Remote backends: Redis & S3

Redis and S3 backends import their client libraries lazily — importing contextweaver.store never requires the extra. Pass a pre-built client or a connection target:

import redis
from contextweaver.store import RedisArtifactStore, RedisEventLog, S3ArtifactStore

client = redis.Redis.from_url("redis://localhost:6379/0")
artifacts = RedisArtifactStore(client=client, namespace="prod", ttl_seconds=86_400)
events = RedisEventLog(client=client, namespace="prod")

s3 = S3ArtifactStore("my-bucket", endpoint_url="https://minio.local", prefix="artifacts")

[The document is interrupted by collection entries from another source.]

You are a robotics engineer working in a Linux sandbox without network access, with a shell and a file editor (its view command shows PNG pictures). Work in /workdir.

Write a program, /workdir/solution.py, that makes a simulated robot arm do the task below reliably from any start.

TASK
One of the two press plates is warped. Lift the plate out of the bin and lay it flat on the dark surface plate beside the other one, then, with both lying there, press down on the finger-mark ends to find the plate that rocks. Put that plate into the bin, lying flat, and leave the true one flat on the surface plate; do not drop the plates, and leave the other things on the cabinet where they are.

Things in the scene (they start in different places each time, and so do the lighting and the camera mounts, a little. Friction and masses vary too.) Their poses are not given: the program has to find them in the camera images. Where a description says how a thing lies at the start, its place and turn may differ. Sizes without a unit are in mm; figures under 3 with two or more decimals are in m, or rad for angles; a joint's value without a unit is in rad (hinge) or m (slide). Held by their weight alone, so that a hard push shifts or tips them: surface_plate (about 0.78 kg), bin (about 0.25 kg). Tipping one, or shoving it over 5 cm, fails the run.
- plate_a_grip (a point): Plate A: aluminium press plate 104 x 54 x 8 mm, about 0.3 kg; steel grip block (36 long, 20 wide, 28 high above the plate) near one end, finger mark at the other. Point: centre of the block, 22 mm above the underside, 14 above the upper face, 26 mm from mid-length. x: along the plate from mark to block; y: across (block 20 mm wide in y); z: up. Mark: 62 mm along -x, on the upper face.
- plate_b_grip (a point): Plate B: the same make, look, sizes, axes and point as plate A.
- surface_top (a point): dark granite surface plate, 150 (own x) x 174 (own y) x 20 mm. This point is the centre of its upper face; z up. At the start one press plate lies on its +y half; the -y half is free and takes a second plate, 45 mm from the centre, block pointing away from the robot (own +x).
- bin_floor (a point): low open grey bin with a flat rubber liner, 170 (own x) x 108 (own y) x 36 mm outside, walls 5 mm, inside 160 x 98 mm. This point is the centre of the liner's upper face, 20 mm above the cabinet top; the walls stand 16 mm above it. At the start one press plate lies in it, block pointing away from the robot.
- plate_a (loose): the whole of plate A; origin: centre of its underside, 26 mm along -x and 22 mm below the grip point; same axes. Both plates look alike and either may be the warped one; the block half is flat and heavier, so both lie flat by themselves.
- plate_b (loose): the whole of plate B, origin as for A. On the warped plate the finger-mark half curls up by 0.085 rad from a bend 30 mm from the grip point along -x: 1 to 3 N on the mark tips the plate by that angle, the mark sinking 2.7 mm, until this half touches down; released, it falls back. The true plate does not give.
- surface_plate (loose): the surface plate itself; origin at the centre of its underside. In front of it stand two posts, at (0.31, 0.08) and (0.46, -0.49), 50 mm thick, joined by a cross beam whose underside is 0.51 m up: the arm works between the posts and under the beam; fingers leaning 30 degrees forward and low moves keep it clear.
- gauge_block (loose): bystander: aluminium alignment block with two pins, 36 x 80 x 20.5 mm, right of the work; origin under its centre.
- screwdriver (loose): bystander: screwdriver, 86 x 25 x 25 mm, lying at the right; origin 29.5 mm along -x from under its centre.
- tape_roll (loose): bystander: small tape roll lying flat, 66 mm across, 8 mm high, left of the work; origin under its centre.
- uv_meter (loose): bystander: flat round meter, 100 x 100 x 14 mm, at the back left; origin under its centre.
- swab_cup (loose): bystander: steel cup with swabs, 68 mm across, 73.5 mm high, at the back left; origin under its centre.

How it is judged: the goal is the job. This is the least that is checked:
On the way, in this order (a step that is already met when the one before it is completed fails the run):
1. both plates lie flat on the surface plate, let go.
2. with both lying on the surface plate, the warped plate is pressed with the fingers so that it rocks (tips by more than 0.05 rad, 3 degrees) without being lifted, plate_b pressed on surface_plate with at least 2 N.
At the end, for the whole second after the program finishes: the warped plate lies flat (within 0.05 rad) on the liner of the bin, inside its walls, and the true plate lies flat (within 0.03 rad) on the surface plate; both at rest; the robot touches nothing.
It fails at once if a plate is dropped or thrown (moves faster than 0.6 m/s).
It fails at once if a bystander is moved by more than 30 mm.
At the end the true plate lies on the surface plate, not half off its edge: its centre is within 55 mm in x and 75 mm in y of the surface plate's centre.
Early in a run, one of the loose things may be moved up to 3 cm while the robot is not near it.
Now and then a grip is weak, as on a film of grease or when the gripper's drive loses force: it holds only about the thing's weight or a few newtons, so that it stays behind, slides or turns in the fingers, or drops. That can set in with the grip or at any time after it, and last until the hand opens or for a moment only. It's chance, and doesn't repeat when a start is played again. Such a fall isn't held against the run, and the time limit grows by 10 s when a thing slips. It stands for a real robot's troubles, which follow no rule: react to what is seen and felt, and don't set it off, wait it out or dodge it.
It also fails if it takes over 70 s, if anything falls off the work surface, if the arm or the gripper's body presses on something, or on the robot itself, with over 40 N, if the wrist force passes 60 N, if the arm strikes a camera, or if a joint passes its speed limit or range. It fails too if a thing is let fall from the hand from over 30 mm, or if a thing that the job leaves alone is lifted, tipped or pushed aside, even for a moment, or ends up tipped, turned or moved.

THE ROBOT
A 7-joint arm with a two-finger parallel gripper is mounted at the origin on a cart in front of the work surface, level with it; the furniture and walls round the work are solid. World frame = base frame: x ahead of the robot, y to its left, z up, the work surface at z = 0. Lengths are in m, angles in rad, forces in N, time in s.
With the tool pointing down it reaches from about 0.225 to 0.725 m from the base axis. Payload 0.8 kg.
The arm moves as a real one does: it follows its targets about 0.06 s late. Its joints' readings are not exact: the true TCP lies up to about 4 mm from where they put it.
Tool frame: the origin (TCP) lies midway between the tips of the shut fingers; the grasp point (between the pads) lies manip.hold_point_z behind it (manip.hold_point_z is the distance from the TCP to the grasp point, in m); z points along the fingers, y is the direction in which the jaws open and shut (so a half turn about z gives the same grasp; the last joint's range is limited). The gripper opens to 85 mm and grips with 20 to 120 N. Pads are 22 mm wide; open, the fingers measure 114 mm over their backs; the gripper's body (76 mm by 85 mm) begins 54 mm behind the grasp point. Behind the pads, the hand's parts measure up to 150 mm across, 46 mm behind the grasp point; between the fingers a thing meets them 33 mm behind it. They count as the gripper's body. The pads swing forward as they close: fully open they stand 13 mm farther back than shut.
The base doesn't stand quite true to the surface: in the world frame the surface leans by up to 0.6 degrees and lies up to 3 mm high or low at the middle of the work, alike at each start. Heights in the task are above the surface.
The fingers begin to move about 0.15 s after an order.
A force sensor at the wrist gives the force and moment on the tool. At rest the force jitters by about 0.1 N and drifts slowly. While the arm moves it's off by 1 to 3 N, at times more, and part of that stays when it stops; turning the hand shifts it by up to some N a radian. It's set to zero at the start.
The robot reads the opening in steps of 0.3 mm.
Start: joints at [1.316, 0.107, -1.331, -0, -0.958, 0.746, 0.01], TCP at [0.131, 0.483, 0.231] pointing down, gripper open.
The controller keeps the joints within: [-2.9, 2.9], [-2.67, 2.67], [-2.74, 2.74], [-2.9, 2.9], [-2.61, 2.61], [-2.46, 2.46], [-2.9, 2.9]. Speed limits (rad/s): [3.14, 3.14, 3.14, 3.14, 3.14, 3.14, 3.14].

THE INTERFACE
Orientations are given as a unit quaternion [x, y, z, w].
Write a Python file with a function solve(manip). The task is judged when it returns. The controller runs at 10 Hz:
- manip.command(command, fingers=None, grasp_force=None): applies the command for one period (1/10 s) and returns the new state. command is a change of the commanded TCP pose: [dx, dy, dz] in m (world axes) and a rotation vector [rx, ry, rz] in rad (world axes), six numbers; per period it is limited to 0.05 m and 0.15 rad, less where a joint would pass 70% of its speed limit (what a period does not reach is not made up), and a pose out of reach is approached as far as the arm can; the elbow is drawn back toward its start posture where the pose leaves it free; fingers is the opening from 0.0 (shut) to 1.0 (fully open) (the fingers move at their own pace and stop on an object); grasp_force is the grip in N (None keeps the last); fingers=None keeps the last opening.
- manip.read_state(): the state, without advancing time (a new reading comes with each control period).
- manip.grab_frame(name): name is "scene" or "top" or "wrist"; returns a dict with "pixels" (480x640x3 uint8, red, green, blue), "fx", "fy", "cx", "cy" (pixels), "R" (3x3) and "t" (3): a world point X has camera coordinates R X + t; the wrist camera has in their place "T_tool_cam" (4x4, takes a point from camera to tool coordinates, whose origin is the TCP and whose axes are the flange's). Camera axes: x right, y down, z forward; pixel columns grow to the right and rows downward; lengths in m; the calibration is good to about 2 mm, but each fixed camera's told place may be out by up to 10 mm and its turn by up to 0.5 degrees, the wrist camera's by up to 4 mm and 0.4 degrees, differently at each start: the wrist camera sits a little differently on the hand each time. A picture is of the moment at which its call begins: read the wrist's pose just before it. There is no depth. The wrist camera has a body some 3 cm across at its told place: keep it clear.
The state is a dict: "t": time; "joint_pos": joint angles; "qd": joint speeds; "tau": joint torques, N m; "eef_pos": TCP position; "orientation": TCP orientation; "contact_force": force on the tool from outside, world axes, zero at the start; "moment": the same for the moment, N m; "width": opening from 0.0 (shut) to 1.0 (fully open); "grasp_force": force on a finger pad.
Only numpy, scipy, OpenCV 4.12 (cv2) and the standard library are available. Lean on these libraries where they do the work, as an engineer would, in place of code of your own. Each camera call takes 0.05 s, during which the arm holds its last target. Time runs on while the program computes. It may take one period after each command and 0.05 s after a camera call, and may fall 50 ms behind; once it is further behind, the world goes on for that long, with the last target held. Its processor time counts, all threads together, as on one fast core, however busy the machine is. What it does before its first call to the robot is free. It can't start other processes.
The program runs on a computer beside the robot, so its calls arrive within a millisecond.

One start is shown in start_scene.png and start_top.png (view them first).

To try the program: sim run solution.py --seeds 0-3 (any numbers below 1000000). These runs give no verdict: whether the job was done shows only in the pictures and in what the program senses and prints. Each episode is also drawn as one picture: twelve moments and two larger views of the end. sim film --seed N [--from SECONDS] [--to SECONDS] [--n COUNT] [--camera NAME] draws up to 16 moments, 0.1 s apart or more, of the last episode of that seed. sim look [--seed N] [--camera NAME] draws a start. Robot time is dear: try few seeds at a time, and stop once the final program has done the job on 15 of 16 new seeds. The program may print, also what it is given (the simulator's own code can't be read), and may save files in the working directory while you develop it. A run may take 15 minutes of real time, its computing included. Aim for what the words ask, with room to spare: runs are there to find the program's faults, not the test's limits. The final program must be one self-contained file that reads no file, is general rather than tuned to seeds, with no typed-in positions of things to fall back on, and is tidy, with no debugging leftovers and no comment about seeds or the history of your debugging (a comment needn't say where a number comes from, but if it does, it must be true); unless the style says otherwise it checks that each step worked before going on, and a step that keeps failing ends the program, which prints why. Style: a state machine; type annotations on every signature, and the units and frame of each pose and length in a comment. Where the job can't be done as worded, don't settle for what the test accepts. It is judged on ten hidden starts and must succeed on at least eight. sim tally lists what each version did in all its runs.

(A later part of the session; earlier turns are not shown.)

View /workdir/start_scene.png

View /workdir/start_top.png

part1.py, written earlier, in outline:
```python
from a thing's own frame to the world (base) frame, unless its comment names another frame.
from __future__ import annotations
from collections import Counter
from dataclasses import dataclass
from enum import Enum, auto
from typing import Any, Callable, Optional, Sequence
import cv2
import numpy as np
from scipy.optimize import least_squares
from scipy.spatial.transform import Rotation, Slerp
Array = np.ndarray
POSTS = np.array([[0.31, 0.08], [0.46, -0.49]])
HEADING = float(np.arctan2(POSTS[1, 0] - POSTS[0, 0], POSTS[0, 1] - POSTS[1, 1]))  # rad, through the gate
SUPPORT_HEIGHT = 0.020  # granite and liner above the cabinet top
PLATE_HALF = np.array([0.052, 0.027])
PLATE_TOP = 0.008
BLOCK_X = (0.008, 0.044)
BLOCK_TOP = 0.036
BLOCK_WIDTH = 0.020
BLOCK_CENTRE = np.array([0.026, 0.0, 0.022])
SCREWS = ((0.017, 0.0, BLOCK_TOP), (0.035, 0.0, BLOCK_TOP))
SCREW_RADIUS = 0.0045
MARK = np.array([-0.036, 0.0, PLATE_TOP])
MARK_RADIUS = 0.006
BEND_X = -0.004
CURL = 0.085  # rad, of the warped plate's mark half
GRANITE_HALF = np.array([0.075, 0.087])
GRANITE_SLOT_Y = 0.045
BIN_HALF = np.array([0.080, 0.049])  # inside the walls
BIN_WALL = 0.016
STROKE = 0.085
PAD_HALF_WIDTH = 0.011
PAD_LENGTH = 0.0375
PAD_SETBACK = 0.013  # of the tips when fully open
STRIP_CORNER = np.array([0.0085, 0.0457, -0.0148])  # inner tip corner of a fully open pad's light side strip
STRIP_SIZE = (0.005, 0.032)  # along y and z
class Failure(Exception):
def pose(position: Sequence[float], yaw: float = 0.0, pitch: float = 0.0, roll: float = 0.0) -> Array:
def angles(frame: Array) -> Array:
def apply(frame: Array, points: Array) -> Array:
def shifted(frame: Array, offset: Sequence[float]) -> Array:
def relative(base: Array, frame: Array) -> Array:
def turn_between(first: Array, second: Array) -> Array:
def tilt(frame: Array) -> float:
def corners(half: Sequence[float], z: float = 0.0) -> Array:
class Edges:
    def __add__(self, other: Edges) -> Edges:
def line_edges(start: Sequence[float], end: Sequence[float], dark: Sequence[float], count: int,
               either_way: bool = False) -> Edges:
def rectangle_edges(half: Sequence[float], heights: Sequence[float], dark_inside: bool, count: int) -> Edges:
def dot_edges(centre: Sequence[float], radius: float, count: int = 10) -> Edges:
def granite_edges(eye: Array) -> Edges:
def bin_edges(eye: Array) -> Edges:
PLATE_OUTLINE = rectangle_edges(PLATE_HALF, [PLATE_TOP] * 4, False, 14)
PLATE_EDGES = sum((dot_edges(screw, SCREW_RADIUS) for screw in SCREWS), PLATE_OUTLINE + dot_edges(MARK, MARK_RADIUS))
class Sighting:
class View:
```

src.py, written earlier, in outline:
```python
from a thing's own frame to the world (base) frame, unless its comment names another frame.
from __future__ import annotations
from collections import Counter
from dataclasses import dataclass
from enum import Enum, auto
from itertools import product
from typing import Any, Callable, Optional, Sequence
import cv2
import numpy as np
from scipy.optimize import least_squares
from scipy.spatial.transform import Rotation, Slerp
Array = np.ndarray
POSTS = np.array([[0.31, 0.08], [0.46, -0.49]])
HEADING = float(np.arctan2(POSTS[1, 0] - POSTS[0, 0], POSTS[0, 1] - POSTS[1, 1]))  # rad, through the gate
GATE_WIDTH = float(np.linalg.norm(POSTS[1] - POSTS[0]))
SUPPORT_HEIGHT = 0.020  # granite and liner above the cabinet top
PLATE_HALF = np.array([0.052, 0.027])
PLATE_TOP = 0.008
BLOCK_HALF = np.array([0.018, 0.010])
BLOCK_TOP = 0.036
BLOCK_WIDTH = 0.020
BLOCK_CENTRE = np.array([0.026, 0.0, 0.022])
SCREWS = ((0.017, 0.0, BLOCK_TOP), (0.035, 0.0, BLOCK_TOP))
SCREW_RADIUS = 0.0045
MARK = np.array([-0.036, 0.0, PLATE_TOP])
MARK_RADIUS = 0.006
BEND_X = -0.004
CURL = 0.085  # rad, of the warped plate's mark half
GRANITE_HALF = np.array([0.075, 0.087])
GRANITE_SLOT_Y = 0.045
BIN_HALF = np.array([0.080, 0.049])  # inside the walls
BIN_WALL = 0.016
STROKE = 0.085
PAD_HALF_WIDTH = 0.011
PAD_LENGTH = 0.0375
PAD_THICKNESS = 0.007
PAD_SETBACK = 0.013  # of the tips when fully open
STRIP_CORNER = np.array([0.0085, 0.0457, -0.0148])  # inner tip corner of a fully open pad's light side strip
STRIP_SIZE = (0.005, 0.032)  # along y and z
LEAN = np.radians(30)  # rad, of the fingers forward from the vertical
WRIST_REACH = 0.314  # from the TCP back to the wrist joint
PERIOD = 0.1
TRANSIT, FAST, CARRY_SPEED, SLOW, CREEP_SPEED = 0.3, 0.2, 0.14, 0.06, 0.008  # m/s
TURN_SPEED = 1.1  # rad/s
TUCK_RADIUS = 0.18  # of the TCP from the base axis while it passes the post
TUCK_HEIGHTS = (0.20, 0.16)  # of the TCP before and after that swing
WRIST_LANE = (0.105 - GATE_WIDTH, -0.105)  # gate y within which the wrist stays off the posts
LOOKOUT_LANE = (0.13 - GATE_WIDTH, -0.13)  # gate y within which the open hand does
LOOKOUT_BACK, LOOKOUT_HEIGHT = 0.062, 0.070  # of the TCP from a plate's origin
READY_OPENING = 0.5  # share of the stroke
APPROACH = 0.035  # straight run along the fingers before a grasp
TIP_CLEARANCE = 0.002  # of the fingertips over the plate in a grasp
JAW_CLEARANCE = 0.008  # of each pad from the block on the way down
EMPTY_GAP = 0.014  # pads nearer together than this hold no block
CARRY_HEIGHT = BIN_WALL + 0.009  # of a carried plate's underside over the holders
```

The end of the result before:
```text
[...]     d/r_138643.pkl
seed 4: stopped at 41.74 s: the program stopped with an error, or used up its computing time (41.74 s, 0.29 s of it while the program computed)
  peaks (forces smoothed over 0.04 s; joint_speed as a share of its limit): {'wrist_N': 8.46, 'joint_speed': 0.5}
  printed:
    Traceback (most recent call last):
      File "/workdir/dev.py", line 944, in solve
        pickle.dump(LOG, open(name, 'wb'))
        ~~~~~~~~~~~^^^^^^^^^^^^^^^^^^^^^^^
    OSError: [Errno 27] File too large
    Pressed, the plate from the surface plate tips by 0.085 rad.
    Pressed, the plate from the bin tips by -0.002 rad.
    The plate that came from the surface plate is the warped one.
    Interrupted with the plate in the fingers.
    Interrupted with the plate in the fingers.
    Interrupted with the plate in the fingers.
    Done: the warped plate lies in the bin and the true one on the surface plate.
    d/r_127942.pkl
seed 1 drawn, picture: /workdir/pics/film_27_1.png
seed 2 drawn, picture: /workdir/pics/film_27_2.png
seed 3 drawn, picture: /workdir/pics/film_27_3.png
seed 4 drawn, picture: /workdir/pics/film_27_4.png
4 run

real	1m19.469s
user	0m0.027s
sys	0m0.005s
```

RedisArtifactStore supports an optional per-artifact TTL and namespace isolation; S3ArtifactStore works with any S3-compatible endpoint.

Async backends

For async network backends, wrap a thread-safe sync store as the async protocol with to_async(store), or pass an async store to ContextManager (via StoreBundle) — the manager bridges it to the synchronous pipeline and keeps the event loop responsive during await build(...). See contextweaver.store.async_protocols.

Persisting gateway state across restarts

contextweaver mcp serve --state-dir DIR wires the gateway's per-session ContextManager to file-backed stores so artifact handles and event history survive a restart:

contextweaver mcp serve --gateway --catalog catalog.json --state-dir ./gateway-state

This lays out gateway-state/events.sqlite3 (a SqliteEventLog) and gateway-state/artifacts/ (a JsonFileArtifactStore). Restarting the server against the same --state-dir rehydrates prior events and keeps previously issued artifact handles resolvable via tool_view. The same key works in a config file:

# gateway.yaml
catalog: catalog.json
mode: gateway
state_dir: ./gateway-state

Without --state-dir, the gateway uses in-memory stores (the zero-config default) and state is lost on exit.

!!! note "Data retention" Persisted artifacts are the raw, firewalled upstream payloads written to disk. Treat the state directory with the same care as any store of tool-result data, and prefer a backend whose durability and access controls match your deployment.